72.       La pression doit être maintenue sur les belligérants impliqués dans divers conflits, qui continuent à affamer des civils comme méthode de combat. Il s’agit-là d’une violation du droit humanitaire international et d’une source importante d’insécurité alimentaire dans certaines régions du monde (Comité International de la Croix Rouge). Des approches plus complètes et coordonnées, de même qu’une approche élargie des Etats fragiles en général, sont nécessaires pour faire face à ce défi spécifique. Avec l’intensification de la crise financière mondiale, le défi crucial pour les pays en développement ne réside peut-être pas dans les prix des denrées alimentaires, mais bien dans l’accès au crédit pour les agriculteurs, afin qu’ils puissent acheter des engrais et des équipements. A cet égard, l’Afghanistan pose un problème particulier. Suite aux très mauvaises récoltes de 2008, les petits agriculteurs du centre et du nord du pays sont confrontés à la faim et à une pénurie alimentaire. Cette situation ne fait que renforcer le climat d’incertitude et de désespoir (Gall).
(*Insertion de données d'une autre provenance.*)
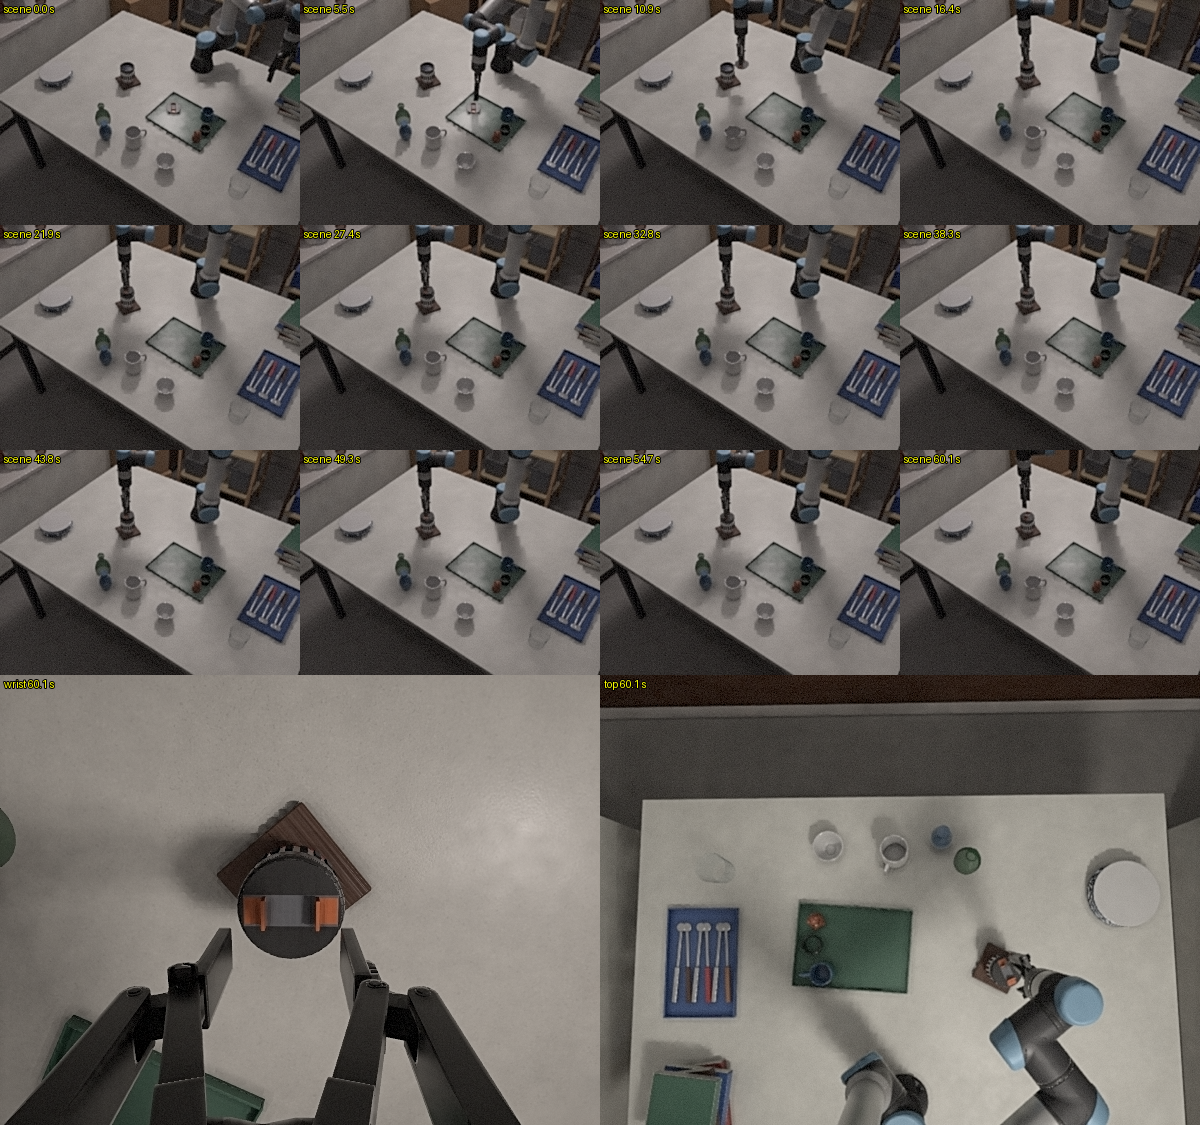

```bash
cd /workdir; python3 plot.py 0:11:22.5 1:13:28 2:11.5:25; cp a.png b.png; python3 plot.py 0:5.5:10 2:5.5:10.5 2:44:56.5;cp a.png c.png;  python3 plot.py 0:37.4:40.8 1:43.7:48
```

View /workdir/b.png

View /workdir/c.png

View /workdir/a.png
73.     Maintenir ouverts les couloirs humanitaires/alimentaires représente un rôle légitime et vital pour l’OTAN, de même qu’adopter des mesures pour les protéger, comme elle l’a fait au large de la côte somalienne et ailleurs. Des organisations telles que le PAM, l’UNICEF et la Croix-Rouge/le Croissant-Rouge ne peuvent apporter une aide vitale si les routes d’approvisionnement essentielles sont coupées. Les implications sécuritaires sont, en la matière, particulièrement graves et l’Alliance se doit d’évaluer pleinement comment approcher cet aspect de la sécurité alimentaire, alors qu’elle réexamine son concept stratégique.

74.     Concluons en soulignant l’importance manifeste pour les législateurs de continuer à soutenir des programmes alimentaires tels que le PAM, qui s’avère très efficace pour fournir de la nourriture là où elle fait le plus défaut dans le monde et, ce faisant, apporte une contribution vitale à la paix et à la sécurité internationales.